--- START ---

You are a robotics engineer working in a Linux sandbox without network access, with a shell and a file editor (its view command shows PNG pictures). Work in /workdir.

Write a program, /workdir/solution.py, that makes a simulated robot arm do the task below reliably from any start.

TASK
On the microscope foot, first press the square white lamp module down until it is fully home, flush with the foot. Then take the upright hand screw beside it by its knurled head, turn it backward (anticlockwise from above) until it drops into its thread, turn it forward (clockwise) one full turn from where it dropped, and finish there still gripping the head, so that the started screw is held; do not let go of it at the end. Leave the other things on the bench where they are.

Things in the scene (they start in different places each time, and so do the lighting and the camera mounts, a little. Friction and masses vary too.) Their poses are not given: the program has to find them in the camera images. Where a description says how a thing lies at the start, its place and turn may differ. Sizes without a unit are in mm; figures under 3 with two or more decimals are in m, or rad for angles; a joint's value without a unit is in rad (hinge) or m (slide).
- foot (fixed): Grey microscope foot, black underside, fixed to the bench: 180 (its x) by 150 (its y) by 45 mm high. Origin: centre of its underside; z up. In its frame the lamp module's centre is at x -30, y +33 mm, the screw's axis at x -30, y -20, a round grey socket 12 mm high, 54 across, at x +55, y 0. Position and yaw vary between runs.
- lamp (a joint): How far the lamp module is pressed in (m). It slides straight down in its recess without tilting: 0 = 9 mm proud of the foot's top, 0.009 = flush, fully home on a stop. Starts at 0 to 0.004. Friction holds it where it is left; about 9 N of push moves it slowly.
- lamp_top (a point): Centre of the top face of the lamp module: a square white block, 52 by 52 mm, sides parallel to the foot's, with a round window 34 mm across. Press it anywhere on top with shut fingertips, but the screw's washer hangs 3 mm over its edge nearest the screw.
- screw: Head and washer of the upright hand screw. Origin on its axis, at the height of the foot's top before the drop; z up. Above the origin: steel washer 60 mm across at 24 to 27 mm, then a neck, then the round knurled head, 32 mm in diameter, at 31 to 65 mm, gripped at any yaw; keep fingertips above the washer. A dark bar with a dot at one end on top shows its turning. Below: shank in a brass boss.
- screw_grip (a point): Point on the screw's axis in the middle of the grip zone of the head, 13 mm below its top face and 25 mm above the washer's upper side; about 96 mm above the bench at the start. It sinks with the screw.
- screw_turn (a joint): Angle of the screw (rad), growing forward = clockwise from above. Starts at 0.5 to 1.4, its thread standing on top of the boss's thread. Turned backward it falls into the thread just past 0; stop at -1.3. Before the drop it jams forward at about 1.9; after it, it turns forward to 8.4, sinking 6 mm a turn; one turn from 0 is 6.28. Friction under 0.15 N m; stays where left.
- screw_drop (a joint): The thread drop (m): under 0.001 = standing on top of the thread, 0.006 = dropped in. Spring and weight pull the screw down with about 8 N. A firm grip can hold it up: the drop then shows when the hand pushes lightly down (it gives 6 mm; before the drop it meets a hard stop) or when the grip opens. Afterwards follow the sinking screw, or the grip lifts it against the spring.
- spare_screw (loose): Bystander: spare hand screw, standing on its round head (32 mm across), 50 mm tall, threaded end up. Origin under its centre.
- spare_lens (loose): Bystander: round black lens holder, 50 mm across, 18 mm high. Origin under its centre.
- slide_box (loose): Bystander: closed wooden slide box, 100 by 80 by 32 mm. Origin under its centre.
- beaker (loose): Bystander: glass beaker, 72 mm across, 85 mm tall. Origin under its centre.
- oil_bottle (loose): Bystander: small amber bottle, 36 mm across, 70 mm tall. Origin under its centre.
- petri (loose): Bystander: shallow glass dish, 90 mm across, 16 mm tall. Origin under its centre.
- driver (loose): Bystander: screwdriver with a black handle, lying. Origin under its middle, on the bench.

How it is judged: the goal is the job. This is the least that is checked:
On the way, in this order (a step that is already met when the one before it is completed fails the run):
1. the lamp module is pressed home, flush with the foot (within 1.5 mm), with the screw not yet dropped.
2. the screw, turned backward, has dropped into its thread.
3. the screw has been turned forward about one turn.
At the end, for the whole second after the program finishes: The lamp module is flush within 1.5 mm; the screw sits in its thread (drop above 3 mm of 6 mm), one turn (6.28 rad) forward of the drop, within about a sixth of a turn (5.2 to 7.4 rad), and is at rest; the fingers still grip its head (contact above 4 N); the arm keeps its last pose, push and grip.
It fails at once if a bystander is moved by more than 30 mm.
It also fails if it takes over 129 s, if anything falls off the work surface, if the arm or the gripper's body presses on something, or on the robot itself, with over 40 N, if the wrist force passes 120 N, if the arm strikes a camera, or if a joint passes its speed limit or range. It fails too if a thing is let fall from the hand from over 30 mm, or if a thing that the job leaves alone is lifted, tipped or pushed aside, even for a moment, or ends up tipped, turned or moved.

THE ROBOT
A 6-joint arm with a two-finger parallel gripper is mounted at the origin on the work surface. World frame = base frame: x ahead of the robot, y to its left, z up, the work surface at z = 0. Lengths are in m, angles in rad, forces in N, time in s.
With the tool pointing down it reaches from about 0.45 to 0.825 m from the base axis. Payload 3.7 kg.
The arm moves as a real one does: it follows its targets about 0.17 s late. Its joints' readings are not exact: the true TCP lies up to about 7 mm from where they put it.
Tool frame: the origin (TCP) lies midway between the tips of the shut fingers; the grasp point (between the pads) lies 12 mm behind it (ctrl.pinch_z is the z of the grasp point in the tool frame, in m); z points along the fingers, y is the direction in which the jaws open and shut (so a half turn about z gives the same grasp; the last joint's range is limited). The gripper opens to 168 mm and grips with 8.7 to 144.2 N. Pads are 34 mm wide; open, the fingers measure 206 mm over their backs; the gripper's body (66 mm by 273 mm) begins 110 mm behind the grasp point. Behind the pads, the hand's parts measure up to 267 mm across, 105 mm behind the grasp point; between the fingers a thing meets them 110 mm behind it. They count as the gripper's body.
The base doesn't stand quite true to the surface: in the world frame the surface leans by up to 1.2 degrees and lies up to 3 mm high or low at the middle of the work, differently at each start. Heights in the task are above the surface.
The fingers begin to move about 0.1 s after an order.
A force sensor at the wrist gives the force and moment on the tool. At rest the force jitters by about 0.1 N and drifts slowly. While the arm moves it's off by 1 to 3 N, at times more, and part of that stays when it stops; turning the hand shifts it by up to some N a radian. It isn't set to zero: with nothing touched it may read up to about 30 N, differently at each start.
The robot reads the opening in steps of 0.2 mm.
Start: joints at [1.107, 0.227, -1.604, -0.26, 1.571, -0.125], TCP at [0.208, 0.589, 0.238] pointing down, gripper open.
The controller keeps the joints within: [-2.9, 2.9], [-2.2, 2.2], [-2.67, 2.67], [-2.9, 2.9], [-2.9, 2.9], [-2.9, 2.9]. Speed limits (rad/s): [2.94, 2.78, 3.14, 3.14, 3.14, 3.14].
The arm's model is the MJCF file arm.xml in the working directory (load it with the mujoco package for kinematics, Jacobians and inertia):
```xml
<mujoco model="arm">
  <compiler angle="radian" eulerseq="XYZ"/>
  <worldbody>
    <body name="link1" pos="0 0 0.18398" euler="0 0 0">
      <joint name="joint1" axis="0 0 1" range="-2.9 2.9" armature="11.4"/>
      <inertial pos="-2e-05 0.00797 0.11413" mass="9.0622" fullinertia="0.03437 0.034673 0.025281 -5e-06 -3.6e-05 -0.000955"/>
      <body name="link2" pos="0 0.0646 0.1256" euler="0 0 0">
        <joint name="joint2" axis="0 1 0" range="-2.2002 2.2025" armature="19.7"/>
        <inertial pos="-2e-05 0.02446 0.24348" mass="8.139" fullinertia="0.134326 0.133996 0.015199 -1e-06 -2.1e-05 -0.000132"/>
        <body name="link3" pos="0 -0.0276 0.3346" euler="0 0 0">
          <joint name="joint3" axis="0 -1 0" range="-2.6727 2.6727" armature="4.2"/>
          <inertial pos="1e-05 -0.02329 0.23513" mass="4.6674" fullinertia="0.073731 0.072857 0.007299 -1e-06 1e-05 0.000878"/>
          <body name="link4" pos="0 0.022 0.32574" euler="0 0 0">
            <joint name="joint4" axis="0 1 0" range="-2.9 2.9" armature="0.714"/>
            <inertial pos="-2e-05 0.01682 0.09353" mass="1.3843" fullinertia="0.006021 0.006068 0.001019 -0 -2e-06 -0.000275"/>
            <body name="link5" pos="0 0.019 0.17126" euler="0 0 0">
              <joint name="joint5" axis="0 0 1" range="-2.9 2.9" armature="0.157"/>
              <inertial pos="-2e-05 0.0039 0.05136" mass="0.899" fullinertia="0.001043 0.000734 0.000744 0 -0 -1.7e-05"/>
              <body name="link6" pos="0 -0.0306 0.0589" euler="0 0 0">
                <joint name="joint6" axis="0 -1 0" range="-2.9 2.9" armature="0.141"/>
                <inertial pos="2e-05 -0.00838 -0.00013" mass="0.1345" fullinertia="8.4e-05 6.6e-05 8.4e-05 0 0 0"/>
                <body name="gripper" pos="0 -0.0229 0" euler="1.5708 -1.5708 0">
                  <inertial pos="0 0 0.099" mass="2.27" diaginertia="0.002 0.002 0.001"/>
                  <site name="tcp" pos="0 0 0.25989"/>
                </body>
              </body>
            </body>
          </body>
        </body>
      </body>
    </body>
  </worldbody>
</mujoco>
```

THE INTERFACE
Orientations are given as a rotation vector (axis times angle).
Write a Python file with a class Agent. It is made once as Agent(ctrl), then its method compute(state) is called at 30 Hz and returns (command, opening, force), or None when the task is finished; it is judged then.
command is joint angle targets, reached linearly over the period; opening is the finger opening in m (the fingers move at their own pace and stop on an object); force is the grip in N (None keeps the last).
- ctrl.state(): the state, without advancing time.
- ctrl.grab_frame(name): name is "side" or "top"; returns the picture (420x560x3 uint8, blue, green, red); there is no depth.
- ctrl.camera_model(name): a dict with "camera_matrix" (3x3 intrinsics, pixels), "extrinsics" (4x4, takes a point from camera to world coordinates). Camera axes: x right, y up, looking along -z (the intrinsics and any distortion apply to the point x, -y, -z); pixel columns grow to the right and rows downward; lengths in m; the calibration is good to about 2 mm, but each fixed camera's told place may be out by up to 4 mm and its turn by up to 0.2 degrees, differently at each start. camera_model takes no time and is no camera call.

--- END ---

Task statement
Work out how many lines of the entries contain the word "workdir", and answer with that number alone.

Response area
2